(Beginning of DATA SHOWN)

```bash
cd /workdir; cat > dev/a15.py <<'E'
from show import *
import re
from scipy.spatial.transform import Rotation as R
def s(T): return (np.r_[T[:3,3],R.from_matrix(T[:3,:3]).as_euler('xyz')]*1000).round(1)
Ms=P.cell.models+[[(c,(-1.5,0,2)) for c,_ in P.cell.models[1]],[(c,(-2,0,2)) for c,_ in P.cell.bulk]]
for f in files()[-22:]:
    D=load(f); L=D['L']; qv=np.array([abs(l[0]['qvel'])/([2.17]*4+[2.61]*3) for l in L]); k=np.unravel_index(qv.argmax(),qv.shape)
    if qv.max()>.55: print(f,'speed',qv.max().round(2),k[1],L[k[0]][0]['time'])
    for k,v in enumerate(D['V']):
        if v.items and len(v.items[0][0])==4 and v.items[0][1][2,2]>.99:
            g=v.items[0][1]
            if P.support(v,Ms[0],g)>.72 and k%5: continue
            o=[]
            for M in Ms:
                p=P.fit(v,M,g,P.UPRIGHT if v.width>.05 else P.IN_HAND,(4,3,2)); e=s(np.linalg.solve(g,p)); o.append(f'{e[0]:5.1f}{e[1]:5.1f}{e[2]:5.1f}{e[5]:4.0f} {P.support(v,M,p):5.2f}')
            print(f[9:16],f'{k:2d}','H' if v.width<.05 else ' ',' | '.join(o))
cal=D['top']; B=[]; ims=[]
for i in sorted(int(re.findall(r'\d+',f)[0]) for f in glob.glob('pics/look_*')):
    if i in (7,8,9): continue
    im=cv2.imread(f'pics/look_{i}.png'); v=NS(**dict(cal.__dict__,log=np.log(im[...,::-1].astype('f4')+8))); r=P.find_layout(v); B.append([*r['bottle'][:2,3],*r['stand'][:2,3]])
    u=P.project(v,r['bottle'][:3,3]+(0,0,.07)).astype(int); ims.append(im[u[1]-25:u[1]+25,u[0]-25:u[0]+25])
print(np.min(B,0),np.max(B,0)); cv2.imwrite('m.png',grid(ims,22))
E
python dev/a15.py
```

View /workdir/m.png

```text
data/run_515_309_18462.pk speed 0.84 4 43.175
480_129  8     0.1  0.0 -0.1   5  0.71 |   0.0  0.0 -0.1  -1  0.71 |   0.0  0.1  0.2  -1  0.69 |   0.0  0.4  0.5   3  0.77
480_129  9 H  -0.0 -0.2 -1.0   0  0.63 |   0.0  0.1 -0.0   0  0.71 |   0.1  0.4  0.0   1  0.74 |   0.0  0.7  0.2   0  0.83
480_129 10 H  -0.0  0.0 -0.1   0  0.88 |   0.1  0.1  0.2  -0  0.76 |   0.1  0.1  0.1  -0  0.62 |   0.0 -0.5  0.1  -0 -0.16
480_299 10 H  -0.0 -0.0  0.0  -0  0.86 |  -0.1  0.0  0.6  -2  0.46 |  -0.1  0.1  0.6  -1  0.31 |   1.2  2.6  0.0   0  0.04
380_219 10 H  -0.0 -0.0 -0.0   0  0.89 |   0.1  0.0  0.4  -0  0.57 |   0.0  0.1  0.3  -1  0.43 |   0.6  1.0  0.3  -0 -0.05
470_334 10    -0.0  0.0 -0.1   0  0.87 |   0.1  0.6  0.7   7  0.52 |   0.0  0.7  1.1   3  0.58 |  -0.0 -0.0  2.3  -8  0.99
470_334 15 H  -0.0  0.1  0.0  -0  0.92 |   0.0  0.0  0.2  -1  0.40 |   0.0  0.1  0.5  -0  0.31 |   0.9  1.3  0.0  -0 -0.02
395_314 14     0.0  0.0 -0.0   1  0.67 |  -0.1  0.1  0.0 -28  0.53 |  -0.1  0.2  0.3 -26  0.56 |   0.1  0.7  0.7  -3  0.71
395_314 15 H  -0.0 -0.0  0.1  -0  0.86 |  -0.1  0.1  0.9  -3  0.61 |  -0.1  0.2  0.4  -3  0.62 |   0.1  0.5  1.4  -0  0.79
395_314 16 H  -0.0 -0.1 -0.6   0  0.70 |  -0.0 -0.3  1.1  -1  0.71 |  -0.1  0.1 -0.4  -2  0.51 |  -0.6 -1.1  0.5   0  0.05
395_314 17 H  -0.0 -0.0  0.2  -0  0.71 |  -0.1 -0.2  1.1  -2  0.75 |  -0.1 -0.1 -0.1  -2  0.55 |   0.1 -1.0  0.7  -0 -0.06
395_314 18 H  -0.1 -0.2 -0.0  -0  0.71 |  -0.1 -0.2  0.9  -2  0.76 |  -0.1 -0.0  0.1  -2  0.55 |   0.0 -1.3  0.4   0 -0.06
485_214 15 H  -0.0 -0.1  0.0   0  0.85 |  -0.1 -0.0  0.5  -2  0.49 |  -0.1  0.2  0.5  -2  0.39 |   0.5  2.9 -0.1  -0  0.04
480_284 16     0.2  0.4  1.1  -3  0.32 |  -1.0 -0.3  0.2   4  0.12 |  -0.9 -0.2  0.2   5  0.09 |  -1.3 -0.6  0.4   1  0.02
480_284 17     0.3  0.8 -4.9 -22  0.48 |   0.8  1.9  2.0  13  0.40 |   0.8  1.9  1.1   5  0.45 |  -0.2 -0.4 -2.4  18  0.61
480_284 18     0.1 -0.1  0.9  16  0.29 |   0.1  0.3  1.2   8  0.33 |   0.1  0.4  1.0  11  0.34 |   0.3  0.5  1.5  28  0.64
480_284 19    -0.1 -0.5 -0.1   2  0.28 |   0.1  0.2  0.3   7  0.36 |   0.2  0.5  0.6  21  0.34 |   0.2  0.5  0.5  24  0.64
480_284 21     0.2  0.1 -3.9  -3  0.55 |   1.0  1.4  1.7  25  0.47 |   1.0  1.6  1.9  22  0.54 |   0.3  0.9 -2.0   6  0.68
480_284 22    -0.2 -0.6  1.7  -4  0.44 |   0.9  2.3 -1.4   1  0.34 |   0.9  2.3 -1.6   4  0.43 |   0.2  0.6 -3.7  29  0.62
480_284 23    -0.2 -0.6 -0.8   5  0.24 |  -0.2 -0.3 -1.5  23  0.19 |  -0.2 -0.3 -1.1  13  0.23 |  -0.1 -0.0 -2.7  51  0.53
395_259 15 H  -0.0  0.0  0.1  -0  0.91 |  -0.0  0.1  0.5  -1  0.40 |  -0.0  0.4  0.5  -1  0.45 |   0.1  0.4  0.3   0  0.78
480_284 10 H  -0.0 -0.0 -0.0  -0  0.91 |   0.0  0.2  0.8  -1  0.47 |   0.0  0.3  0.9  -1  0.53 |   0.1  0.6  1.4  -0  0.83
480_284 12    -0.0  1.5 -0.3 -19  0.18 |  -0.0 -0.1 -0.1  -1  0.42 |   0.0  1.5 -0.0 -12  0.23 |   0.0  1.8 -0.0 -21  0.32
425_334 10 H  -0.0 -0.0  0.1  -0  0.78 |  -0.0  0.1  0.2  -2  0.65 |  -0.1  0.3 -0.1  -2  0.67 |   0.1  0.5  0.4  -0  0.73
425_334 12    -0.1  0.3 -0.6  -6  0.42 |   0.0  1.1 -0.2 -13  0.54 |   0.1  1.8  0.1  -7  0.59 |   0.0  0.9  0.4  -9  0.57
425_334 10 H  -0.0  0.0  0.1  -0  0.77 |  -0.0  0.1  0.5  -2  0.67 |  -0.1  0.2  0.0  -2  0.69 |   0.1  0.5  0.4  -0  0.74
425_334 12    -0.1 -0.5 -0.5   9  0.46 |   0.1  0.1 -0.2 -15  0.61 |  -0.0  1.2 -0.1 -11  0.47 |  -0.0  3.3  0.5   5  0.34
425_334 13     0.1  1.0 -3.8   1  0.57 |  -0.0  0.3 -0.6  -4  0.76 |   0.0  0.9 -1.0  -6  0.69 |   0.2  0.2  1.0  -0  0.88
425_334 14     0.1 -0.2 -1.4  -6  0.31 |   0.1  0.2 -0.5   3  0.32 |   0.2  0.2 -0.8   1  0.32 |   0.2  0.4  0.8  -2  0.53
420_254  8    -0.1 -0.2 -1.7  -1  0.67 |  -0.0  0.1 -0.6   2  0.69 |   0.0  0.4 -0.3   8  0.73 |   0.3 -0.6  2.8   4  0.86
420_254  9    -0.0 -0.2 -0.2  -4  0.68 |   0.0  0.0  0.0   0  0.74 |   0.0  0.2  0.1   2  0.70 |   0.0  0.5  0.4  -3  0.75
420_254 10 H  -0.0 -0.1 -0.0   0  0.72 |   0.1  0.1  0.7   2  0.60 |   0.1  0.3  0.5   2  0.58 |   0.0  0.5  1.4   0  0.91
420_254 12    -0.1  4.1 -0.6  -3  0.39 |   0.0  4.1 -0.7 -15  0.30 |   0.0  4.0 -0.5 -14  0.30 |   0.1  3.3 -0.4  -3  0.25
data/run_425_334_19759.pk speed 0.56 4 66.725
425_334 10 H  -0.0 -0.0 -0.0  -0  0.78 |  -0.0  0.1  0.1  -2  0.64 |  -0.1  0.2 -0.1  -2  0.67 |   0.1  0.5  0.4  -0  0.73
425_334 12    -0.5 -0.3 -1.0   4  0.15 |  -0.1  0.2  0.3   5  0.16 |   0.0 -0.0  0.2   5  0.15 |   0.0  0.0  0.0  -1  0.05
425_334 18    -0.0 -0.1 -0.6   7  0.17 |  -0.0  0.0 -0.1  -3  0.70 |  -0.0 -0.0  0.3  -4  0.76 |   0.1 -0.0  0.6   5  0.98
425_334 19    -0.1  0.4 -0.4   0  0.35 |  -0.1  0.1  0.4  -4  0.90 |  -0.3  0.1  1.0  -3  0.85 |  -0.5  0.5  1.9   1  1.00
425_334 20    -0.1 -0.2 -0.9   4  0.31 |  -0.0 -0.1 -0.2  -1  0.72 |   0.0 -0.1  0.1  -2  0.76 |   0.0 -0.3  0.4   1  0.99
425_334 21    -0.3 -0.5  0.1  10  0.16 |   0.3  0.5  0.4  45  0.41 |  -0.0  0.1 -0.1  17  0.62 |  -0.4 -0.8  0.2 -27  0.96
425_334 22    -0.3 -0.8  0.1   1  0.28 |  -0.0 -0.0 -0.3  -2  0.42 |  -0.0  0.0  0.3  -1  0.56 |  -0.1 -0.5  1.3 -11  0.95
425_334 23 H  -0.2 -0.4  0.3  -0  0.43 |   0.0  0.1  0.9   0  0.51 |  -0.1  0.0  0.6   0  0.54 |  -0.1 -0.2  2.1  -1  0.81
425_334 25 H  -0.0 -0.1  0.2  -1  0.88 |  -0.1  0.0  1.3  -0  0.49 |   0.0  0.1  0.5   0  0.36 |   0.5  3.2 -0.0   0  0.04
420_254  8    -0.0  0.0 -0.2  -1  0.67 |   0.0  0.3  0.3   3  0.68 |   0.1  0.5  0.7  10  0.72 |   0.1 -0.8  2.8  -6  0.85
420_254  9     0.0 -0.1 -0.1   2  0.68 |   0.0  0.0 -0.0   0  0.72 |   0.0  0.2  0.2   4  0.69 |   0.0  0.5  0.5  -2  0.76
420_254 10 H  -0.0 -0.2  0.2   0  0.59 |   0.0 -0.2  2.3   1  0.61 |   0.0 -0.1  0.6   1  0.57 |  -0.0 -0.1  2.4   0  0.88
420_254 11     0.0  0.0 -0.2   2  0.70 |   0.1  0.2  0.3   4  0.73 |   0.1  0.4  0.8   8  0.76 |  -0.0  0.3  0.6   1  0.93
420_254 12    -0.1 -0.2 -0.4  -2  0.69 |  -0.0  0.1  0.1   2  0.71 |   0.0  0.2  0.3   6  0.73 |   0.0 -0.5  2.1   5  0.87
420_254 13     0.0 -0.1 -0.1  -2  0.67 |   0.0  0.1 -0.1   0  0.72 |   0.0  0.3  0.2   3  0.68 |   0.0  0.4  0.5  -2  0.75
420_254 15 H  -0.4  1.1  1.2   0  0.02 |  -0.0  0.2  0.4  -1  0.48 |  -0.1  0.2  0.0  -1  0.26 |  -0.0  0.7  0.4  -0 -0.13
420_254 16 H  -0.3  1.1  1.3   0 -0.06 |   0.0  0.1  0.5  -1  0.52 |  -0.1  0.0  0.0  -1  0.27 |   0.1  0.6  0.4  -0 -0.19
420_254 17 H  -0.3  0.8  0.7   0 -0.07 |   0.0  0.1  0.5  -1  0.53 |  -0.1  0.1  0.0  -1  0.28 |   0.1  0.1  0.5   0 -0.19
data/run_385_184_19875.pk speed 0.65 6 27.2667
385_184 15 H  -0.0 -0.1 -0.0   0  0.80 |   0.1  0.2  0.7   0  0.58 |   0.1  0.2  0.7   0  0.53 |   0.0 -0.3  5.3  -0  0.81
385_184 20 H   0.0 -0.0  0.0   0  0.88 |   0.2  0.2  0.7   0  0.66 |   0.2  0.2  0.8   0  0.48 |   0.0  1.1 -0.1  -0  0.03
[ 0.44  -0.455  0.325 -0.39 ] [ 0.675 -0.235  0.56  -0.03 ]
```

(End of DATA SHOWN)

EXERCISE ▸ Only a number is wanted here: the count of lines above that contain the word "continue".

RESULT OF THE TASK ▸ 2